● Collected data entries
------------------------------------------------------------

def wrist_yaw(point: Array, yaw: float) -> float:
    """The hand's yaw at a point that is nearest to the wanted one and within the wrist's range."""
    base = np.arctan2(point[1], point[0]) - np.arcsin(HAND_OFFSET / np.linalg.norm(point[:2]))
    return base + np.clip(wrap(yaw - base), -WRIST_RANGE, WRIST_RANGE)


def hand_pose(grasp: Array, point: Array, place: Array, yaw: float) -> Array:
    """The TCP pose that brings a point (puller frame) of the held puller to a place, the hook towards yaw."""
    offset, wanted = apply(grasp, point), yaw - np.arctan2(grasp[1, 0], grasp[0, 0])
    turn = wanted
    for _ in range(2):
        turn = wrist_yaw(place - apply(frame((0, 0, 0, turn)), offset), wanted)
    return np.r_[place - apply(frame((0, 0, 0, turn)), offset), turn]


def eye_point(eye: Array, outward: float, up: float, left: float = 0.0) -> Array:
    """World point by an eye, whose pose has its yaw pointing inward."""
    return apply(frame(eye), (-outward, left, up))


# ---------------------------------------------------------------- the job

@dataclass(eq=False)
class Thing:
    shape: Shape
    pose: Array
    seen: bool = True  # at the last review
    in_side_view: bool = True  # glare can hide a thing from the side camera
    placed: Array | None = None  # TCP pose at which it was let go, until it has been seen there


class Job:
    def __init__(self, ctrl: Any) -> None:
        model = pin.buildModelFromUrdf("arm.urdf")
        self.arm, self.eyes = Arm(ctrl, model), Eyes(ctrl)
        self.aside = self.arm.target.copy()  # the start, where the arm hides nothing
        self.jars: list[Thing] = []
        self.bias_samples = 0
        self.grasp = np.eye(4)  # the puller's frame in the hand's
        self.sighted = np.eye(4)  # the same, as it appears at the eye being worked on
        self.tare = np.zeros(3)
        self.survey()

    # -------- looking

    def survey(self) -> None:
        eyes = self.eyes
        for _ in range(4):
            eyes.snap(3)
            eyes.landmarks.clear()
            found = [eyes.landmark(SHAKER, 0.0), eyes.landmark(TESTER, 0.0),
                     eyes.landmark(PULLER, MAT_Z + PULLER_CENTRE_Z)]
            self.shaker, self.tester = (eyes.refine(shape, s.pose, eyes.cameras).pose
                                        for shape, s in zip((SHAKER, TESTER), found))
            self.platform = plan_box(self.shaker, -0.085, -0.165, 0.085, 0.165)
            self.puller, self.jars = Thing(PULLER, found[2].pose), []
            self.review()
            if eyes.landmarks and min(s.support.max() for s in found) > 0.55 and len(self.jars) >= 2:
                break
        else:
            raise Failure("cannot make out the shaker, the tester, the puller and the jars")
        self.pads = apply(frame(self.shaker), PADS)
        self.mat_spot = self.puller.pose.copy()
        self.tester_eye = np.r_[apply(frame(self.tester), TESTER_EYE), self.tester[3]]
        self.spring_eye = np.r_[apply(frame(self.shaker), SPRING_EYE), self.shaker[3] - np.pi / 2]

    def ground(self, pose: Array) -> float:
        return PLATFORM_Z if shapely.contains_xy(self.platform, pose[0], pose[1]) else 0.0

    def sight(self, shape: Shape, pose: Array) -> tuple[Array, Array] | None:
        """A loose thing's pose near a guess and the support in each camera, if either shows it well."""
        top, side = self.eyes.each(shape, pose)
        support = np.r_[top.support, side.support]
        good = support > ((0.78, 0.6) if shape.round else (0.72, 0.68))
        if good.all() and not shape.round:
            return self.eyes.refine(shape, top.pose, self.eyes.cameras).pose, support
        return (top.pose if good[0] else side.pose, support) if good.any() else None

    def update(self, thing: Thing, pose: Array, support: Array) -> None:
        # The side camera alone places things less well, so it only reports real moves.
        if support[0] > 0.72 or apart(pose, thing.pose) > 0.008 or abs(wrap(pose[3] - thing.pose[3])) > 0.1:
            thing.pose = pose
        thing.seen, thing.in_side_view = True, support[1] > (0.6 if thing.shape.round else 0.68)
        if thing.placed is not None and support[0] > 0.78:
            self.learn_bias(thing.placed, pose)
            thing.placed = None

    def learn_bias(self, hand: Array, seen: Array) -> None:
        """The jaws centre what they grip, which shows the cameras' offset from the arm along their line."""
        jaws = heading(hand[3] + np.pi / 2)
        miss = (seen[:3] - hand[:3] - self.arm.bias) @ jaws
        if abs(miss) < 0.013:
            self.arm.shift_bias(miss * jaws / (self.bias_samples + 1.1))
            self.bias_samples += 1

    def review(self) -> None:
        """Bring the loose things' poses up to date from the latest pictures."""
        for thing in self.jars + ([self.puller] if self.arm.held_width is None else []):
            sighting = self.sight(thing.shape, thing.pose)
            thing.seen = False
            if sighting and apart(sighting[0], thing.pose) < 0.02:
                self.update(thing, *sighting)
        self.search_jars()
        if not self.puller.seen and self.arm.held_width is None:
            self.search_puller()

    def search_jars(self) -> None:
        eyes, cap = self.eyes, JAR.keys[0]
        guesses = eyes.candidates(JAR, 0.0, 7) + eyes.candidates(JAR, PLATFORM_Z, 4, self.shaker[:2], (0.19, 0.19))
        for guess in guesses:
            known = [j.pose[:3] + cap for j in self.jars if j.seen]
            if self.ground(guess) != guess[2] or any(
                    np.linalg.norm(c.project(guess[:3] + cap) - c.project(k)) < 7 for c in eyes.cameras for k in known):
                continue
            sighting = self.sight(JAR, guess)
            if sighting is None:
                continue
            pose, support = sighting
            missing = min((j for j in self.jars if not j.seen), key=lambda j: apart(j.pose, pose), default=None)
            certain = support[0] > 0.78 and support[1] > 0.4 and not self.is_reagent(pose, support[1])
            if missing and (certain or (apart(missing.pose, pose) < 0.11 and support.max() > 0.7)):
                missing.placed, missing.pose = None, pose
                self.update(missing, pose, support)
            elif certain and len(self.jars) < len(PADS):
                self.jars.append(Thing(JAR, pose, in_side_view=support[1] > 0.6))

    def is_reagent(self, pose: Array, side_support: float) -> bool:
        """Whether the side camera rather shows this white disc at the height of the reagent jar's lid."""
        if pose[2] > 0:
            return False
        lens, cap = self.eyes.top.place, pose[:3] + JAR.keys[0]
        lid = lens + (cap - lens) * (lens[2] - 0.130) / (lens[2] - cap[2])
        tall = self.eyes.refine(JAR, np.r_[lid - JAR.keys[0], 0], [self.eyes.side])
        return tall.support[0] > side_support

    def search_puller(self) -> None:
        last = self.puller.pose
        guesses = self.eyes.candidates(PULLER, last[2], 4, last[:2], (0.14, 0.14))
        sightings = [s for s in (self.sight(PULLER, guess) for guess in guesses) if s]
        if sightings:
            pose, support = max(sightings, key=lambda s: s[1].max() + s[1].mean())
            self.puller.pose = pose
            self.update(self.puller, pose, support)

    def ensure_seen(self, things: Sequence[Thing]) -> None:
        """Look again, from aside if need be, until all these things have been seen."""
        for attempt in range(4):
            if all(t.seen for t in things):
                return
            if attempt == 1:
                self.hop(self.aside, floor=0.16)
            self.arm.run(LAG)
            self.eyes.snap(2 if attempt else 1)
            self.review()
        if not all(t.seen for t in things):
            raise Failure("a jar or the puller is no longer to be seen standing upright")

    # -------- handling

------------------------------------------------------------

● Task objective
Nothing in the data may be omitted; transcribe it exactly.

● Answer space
def wrist_yaw(point: Array, yaw: float) -> float:
    """The hand's yaw at a point that is nearest to the wanted one and within the wrist's range."""
    base = np.arctan2(point[1], point[0]) - np.arcsin(HAND_OFFSET / np.linalg.norm(point[:2]))
    return base + np.clip(wrap(yaw - base), -WRIST_RANGE, WRIST_RANGE)


def hand_pose(grasp: Array, point: Array, place: Array, yaw: float) -> Array:
    """The TCP pose that brings a point (puller frame) of the held puller to a place, the hook towards yaw."""
    offset, wanted = apply(grasp, point), yaw - np.arctan2(grasp[1, 0], grasp[0, 0])
    turn = wanted
    for _ in range(2):
        turn = wrist_yaw(place - apply(frame((0, 0, 0, turn)), offset), wanted)
    return np.r_[place - apply(frame((0, 0, 0, turn)), offset), turn]


def eye_point(eye: Array, outward: float, up: float, left: float = 0.0) -> Array:
    """World point by an eye, whose pose has its yaw pointing inward."""
    return apply(frame(eye), (-outward, left, up))


# ---------------------------------------------------------------- the job

@dataclass(eq=False)
class Thing:
    shape: Shape
    pose: Array
    seen: bool = True  # at the last review
    in_side_view: bool = True  # glare can hide a thing from the side camera
    placed: Array | None = None  # TCP pose at which it was let go, until it has been seen there


class Job:
    def __init__(self, ctrl: Any) -> None:
        model = pin.buildModelFromUrdf("arm.urdf")
        self.arm, self.eyes = Arm(ctrl, model), Eyes(ctrl)
        self.aside = self.arm.target.copy()  # the start, where the arm hides nothing
        self.jars: list[Thing] = []
        self.bias_samples = 0
        self.grasp = np.eye(4)  # the puller's frame in the hand's
        self.sighted = np.eye(4)  # the same, as it appears at the eye being worked on
        self.tare = np.zeros(3)
        self.survey()

    # -------- looking

    def survey(self) -> None:
        eyes = self.eyes
        for _ in range(4):
            eyes.snap(3)
            eyes.landmarks.clear()
            found = [eyes.landmark(SHAKER, 0.0), eyes.landmark(TESTER, 0.0),
                     eyes.landmark(PULLER, MAT_Z + PULLER_CENTRE_Z)]
            self.shaker, self.tester = (eyes.refine(shape, s.pose, eyes.cameras).pose
                                        for shape, s in zip((SHAKER, TESTER), found))
            self.platform = plan_box(self.shaker, -0.085, -0.165, 0.085, 0.165)
            self.puller, self.jars = Thing(PULLER, found[2].pose), []
            self.review()
            if eyes.landmarks and min(s.support.max() for s in found) > 0.55 and len(self.jars) >= 2:
                break
        else:
            raise Failure("cannot make out the shaker, the tester, the puller and the jars")
        self.pads = apply(frame(self.shaker), PADS)
        self.mat_spot = self.puller.pose.copy()
        self.tester_eye = np.r_[apply(frame(self.tester), TESTER_EYE), self.tester[3]]
        self.spring_eye = np.r_[apply(frame(self.shaker), SPRING_EYE), self.shaker[3] - np.pi / 2]

    def ground(self, pose: Array) -> float:
        return PLATFORM_Z if shapely.contains_xy(self.platform, pose[0], pose[1]) else 0.0

    def sight(self, shape: Shape, pose: Array) -> tuple[Array, Array] | None:
        """A loose thing's pose near a guess and the support in each camera, if either shows it well."""
        top, side = self.eyes.each(shape, pose)
        support = np.r_[top.support, side.support]
        good = support > ((0.78, 0.6) if shape.round else (0.72, 0.68))
        if good.all() and not shape.round:
            return self.eyes.refine(shape, top.pose, self.eyes.cameras).pose, support
        return (top.pose if good[0] else side.pose, support) if good.any() else None

    def update(self, thing: Thing, pose: Array, support: Array) -> None:
        # The side camera alone places things less well, so it only reports real moves.
        if support[0] > 0.72 or apart(pose, thing.pose) > 0.008 or abs(wrap(pose[3] - thing.pose[3])) > 0.1:
            thing.pose = pose
        thing.seen, thing.in_side_view = True, support[1] > (0.6 if thing.shape.round else 0.68)
        if thing.placed is not None and support[0] > 0.78:
            self.learn_bias(thing.placed, pose)
            thing.placed = None

    def learn_bias(self, hand: Array, seen: Array) -> None:
        """The jaws centre what they grip, which shows the cameras' offset from the arm along their line."""
        jaws = heading(hand[3] + np.pi / 2)
        miss = (seen[:3] - hand[:3] - self.arm.bias) @ jaws
        if abs(miss) < 0.013:
            self.arm.shift_bias(miss * jaws / (self.bias_samples + 1.1))
            self.bias_samples += 1

    def review(self) -> None:
        """Bring the loose things' poses up to date from the latest pictures."""
        for thing in self.jars + ([self.puller] if self.arm.held_width is None else []):
            sighting = self.sight(thing.shape, thing.pose)
            thing.seen = False
            if sighting and apart(sighting[0], thing.pose) < 0.02:
                self.update(thing, *sighting)
        self.search_jars()
        if not self.puller.seen and self.arm.held_width is None:
            self.search_puller()

    def search_jars(self) -> None:
        eyes, cap = self.eyes, JAR.keys[0]
        guesses = eyes.candidates(JAR, 0.0, 7) + eyes.candidates(JAR, PLATFORM_Z, 4, self.shaker[:2], (0.19, 0.19))
        for guess in guesses:
            known = [j.pose[:3] + cap for j in self.jars if j.seen]
            if self.ground(guess) != guess[2] or any(
                    np.linalg.norm(c.project(guess[:3] + cap) - c.project(k)) < 7 for c in eyes.cameras for k in known):
                continue
            sighting = self.sight(JAR, guess)
            if sighting is None:
                continue
            pose, support = sighting
            missing = min((j for j in self.jars if not j.seen), key=lambda j: apart(j.pose, pose), default=None)
            certain = support[0] > 0.78 and support[1] > 0.4 and not self.is_reagent(pose, support[1])
            if missing and (certain or (apart(missing.pose, pose) < 0.11 and support.max() > 0.7)):
                missing.placed, missing.pose = None, pose
                self.update(missing, pose, support)
            elif certain and len(self.jars) < len(PADS):
                self.jars.append(Thing(JAR, pose, in_side_view=support[1] > 0.6))

    def is_reagent(self, pose: Array, side_support: float) -> bool:
        """Whether the side camera rather shows this white disc at the height of the reagent jar's lid."""
        if pose[2] > 0:
            return False
        lens, cap = self.eyes.top.place, pose[:3] + JAR.keys[0]
        lid = lens + (cap - lens) * (lens[2] - 0.130) / (lens[2] - cap[2])
        tall = self.eyes.refine(JAR, np.r_[lid - JAR.keys[0], 0], [self.eyes.side])
        return tall.support[0] > side_support

    def search_puller(self) -> None:
        last = self.puller.pose
        guesses = self.eyes.candidates(PULLER, last[2], 4, last[:2], (0.14, 0.14))
        sightings = [s for s in (self.sight(PULLER, guess) for guess in guesses) if s]
        if sightings:
            pose, support = max(sightings, key=lambda s: s[1].max() + s[1].mean())
            self.puller.pose = pose
            self.update(self.puller, pose, support)

    def ensure_seen(self, things: Sequence[Thing]) -> None:
        """Look again, from aside if need be, until all these things have been seen."""
        for attempt in range(4):
            if all(t.seen for t in things):
                return
            if attempt == 1:
                self.hop(self.aside, floor=0.16)
            self.arm.run(LAG)
            self.eyes.snap(2 if attempt else 1)
            self.review()
        if not all(t.seen for t in things):
            raise Failure("a jar or the puller is no longer to be seen standing upright")

    # -------- handling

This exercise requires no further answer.